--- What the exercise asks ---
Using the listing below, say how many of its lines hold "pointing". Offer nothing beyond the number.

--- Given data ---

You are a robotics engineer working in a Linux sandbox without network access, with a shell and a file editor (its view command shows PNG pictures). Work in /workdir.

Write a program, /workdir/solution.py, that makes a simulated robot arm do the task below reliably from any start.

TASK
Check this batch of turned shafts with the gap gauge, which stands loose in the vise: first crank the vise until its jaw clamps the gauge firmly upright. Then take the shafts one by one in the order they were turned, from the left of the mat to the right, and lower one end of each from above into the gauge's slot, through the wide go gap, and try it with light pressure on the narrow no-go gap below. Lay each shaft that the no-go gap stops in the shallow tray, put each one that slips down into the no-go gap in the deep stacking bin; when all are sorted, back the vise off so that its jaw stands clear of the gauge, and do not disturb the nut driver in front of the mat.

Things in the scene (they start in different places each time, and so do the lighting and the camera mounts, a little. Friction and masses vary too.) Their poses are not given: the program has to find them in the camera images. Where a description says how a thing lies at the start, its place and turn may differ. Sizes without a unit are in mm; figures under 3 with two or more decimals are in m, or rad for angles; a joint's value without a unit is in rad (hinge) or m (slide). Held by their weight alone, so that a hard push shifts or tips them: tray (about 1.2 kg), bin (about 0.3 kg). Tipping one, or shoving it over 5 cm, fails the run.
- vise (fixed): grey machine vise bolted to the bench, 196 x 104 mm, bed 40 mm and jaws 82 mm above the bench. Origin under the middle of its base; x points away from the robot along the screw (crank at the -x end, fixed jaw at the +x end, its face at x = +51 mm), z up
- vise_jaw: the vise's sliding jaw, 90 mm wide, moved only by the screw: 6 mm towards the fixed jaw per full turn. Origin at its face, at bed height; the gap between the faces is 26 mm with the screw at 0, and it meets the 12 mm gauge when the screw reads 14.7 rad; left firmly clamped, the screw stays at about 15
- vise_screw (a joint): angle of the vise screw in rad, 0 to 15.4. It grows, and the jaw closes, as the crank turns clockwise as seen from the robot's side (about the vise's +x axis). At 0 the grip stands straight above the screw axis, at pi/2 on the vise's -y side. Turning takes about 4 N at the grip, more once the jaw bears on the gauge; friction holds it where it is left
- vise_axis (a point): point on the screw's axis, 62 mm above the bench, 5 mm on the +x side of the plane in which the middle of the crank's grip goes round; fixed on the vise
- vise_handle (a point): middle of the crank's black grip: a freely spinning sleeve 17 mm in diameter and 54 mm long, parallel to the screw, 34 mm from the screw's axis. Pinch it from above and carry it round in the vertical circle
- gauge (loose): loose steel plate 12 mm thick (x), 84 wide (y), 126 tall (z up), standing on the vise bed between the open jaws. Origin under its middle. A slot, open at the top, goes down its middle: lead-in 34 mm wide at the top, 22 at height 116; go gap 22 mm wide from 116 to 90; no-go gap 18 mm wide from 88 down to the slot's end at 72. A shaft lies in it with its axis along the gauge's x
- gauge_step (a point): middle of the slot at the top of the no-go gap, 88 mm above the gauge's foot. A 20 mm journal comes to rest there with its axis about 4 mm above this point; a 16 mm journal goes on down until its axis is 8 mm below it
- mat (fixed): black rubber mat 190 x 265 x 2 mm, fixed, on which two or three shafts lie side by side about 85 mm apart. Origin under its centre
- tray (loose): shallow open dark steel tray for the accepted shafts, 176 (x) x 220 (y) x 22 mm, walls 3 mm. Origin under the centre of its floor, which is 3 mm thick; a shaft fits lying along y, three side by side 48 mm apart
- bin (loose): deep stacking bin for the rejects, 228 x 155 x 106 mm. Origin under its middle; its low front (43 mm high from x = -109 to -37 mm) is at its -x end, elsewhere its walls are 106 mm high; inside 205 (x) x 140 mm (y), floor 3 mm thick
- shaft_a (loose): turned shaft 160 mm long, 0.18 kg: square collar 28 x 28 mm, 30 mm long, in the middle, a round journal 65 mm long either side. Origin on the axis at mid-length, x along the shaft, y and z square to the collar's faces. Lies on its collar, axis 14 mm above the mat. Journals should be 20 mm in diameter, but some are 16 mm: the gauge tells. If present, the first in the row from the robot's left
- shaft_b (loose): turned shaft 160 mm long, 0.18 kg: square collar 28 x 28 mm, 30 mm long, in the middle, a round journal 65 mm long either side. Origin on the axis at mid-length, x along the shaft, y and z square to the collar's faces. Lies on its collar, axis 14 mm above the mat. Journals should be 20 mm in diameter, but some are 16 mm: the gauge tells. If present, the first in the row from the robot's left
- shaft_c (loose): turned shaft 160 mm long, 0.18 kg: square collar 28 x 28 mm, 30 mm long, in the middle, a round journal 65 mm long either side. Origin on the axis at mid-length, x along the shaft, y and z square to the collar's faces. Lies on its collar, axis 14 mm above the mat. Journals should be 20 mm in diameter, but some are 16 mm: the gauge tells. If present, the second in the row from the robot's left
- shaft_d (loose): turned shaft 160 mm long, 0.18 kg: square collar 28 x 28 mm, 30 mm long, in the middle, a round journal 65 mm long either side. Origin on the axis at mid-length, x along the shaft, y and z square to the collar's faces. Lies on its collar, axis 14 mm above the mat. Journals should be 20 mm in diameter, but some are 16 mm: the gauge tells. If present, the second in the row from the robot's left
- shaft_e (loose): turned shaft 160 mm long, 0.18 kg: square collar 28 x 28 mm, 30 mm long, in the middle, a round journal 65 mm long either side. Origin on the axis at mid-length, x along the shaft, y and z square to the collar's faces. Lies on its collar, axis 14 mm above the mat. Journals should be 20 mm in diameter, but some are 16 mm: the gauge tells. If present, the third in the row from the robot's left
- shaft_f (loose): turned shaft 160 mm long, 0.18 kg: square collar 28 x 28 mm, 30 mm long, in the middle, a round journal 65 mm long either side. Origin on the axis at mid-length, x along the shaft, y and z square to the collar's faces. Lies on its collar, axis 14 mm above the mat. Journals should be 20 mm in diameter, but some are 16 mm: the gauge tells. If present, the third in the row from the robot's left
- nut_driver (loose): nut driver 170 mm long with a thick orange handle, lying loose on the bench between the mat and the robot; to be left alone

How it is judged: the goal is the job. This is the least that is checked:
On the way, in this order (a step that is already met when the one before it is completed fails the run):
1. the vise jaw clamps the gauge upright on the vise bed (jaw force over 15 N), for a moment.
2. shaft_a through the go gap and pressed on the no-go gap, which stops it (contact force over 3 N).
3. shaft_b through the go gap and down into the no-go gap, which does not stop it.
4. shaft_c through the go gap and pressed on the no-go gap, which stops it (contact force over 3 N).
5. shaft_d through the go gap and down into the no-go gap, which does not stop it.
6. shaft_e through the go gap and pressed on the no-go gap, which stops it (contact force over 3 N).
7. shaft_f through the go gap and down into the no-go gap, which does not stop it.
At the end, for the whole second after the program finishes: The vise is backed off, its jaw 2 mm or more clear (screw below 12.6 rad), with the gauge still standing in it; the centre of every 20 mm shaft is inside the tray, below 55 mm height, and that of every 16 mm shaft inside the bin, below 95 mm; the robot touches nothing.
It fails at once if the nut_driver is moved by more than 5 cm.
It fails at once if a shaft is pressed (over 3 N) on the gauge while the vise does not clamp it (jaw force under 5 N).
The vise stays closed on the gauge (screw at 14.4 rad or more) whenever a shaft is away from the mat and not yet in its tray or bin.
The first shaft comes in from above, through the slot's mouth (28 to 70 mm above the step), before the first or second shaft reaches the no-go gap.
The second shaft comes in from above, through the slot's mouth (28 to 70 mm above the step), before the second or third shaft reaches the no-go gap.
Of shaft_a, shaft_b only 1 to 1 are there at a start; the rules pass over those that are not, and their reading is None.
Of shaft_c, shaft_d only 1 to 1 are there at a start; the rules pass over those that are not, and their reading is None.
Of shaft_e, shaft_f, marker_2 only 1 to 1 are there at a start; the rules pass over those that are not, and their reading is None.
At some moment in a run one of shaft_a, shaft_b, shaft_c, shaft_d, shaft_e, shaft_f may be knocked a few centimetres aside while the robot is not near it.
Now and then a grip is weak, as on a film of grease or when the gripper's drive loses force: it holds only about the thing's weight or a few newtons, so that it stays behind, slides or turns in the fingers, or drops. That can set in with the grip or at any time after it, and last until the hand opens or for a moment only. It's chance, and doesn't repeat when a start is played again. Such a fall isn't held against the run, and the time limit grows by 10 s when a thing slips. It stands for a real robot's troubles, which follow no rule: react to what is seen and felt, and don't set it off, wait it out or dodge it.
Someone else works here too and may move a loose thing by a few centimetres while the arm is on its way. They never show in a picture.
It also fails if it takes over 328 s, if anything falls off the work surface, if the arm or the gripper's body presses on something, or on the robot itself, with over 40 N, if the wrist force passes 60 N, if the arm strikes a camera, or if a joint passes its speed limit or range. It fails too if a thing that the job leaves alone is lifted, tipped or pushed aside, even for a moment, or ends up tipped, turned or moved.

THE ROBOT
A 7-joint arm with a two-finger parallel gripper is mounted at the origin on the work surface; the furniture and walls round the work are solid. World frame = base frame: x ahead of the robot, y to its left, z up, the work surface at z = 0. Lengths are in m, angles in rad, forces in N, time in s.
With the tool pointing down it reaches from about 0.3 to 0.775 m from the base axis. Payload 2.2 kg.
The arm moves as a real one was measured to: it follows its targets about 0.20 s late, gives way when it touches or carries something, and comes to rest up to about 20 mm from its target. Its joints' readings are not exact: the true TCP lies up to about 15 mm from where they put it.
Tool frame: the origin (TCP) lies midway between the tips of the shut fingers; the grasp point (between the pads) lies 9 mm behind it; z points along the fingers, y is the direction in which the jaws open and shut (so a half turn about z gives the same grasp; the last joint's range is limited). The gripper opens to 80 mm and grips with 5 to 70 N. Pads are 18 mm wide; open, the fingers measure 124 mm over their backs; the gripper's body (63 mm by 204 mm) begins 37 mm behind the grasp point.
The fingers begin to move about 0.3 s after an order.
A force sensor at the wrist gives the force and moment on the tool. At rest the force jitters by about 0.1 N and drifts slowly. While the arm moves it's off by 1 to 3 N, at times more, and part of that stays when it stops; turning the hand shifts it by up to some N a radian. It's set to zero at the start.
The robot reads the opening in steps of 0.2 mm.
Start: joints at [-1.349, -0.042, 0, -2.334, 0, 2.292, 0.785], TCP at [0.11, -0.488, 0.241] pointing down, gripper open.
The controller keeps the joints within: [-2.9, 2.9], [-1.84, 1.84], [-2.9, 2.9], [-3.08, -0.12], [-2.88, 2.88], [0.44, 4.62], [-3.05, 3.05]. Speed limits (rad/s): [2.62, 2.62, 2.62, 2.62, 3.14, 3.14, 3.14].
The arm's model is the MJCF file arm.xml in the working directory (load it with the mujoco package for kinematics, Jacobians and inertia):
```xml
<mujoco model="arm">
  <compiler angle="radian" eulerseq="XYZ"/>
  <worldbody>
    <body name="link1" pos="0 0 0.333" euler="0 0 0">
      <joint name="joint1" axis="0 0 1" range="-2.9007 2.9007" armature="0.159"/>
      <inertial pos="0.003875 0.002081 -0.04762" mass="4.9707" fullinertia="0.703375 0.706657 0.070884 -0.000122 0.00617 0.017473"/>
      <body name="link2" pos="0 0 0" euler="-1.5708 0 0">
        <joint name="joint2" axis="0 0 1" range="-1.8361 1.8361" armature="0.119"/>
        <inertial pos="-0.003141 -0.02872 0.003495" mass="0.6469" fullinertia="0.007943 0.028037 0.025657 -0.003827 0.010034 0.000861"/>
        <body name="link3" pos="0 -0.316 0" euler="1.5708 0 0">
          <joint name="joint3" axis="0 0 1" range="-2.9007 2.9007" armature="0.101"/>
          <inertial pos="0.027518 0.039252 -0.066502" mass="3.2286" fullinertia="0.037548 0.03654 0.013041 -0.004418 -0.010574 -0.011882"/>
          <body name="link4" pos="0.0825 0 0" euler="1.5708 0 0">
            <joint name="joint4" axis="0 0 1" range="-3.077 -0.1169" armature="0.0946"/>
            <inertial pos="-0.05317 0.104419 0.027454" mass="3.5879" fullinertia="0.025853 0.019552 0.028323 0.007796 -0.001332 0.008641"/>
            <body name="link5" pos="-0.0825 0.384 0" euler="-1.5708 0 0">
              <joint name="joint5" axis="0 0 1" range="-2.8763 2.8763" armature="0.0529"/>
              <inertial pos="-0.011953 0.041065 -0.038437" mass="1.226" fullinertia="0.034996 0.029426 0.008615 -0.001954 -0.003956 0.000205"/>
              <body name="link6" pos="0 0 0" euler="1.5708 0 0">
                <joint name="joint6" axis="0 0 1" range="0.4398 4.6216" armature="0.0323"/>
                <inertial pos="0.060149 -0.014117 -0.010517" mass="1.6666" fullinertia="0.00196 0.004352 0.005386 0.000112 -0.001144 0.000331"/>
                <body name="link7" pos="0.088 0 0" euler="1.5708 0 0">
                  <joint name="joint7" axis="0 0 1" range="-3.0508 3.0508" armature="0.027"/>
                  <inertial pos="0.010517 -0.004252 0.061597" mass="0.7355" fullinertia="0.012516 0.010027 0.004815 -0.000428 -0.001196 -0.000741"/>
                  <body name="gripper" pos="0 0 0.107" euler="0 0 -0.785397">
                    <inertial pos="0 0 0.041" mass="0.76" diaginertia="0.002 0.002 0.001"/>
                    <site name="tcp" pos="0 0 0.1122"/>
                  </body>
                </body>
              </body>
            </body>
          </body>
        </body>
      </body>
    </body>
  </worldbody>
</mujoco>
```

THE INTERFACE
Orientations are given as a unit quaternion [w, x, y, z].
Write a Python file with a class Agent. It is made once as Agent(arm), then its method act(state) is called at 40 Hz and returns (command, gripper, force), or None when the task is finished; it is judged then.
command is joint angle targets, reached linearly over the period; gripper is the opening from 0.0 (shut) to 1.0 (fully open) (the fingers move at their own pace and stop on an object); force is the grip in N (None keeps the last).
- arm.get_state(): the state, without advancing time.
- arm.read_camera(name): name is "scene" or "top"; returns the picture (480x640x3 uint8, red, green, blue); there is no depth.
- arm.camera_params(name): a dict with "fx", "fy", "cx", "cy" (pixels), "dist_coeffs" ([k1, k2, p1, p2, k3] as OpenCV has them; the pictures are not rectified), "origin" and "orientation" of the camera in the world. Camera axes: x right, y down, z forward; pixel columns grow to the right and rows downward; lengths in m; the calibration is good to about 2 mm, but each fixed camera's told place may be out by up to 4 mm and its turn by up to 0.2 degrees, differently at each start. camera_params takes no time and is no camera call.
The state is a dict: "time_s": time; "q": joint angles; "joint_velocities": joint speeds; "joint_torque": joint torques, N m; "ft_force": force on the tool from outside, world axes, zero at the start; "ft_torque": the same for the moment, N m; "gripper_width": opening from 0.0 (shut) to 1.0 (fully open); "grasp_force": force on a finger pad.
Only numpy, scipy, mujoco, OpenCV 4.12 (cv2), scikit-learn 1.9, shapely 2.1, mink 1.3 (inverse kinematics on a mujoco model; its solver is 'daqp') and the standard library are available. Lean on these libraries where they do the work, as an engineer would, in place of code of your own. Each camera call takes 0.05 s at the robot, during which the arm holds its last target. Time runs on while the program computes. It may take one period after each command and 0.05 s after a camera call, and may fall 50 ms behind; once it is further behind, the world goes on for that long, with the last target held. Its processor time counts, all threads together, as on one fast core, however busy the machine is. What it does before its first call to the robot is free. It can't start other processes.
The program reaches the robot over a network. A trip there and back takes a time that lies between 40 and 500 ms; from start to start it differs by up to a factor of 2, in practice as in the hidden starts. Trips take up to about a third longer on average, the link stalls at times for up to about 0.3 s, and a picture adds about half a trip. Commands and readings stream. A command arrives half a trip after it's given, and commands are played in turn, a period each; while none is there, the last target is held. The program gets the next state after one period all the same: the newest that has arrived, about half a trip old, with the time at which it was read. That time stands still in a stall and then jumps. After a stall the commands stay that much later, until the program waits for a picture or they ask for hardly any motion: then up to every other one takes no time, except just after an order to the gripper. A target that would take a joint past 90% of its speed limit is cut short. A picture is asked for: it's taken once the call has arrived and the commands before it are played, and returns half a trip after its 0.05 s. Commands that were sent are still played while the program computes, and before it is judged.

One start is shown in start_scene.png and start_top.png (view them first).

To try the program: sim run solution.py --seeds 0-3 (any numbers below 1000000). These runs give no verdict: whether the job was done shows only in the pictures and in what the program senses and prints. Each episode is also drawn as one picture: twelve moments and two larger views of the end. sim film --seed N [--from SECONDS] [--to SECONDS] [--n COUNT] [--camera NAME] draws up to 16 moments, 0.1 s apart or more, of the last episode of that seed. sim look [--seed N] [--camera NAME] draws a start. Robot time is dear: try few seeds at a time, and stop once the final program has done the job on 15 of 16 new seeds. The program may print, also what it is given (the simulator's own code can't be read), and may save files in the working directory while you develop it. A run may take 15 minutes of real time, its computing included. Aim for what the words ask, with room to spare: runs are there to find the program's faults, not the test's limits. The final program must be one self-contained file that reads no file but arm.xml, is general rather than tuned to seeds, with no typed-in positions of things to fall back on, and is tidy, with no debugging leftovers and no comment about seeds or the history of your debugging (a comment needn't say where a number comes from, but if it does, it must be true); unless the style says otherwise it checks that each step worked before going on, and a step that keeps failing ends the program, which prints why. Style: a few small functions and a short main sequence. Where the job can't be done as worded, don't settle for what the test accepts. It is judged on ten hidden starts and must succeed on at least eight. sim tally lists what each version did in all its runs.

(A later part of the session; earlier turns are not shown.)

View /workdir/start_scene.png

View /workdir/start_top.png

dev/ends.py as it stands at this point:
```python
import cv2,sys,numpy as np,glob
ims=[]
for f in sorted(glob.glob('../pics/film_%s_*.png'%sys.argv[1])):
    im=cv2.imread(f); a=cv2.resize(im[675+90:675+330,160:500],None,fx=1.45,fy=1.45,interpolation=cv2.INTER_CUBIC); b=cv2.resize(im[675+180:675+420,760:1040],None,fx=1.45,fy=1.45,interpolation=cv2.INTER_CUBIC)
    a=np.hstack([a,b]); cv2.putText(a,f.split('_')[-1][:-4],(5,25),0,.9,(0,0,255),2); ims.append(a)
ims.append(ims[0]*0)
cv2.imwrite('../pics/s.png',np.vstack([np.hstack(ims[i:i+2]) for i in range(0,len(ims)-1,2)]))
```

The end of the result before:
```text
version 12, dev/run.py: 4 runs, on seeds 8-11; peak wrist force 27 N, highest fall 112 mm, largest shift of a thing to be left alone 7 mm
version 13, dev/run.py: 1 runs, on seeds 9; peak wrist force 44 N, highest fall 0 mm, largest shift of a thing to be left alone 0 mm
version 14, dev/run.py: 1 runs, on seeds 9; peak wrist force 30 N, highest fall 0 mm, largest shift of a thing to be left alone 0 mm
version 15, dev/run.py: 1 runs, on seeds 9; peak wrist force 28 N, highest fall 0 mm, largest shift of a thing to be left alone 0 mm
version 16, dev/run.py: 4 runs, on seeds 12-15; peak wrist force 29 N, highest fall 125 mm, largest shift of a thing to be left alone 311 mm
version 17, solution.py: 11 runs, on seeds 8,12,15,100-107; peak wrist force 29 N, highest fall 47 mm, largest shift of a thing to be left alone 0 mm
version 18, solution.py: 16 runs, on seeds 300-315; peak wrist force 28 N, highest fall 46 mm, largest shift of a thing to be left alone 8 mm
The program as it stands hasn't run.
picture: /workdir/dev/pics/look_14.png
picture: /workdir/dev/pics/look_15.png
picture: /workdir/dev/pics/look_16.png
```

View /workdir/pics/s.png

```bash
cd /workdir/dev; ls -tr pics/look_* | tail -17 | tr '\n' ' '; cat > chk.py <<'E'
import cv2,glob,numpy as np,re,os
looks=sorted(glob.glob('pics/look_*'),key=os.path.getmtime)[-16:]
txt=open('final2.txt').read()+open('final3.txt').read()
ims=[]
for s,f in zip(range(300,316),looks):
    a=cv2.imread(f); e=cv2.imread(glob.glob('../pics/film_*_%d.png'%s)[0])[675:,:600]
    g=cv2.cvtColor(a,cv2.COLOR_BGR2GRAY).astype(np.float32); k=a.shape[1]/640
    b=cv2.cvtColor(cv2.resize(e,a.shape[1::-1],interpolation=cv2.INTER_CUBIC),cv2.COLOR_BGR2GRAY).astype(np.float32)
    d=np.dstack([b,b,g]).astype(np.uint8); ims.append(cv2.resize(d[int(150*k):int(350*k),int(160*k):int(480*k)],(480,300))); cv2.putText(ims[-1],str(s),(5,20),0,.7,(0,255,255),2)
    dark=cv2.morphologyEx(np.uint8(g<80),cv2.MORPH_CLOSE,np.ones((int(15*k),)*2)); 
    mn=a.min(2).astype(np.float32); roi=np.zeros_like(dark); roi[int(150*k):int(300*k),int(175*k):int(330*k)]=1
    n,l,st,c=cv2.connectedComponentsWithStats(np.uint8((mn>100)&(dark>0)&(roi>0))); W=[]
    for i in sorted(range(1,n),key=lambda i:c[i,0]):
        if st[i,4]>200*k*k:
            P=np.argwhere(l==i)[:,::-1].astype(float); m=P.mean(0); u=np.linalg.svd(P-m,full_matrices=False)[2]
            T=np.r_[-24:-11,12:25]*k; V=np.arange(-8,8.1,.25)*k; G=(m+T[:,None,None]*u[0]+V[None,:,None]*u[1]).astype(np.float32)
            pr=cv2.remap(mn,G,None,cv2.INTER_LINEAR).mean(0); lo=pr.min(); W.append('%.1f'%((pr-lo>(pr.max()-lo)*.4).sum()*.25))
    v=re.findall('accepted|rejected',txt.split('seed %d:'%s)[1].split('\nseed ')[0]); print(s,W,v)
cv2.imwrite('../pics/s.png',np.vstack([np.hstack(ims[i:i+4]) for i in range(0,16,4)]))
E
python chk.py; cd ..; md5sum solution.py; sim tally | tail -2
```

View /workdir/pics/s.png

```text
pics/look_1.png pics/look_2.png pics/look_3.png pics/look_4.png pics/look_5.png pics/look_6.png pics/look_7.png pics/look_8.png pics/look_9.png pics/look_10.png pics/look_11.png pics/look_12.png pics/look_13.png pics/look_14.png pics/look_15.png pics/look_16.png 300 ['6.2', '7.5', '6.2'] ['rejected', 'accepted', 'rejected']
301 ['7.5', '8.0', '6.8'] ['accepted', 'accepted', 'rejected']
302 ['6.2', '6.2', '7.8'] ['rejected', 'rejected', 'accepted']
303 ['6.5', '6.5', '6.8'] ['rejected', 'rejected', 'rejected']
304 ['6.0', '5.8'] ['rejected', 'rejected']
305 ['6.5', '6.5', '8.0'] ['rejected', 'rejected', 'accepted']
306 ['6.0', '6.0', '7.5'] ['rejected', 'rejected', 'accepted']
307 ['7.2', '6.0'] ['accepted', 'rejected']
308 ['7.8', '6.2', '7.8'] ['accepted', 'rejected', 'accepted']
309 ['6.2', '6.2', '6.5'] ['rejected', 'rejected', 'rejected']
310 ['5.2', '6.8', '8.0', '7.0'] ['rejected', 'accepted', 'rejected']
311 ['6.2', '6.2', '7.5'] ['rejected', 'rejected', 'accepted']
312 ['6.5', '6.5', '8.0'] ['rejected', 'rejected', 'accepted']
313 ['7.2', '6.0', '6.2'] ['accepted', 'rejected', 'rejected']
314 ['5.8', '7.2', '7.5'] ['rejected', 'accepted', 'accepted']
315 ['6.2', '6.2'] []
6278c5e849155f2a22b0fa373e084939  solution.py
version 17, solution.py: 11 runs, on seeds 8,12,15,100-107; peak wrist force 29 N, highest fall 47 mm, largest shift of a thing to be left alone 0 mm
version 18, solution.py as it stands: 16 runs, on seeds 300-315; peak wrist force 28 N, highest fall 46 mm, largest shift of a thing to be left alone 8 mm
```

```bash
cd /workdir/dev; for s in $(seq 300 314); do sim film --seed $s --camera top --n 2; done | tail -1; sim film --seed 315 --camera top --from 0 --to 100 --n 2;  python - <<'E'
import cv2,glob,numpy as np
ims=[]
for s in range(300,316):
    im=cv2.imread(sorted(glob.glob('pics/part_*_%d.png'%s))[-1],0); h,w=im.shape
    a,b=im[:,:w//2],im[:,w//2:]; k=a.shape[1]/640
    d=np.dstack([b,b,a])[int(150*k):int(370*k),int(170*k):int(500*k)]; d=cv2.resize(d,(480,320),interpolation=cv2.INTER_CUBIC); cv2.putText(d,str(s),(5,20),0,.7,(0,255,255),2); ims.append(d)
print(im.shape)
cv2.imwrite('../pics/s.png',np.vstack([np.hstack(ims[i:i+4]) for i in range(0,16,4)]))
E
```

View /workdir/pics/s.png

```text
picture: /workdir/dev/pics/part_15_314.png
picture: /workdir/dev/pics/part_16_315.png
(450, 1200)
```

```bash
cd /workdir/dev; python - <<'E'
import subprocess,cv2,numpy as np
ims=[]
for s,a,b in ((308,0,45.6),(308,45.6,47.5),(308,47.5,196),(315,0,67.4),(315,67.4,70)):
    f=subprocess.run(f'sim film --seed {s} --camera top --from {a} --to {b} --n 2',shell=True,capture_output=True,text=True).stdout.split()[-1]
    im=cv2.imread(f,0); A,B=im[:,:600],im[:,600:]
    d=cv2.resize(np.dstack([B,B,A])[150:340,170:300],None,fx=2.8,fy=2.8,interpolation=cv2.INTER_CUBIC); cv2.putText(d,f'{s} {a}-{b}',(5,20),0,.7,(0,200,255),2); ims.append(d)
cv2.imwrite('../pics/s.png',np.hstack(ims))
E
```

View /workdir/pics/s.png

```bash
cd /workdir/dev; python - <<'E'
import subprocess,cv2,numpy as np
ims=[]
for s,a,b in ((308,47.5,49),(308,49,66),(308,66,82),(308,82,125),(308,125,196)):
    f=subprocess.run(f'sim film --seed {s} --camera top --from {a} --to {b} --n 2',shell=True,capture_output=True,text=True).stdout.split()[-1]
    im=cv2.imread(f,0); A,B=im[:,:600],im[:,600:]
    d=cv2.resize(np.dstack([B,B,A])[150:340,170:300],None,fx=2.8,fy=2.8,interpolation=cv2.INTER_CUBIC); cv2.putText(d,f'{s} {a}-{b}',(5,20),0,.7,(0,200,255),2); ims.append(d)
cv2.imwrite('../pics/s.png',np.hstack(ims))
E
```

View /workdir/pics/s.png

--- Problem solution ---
2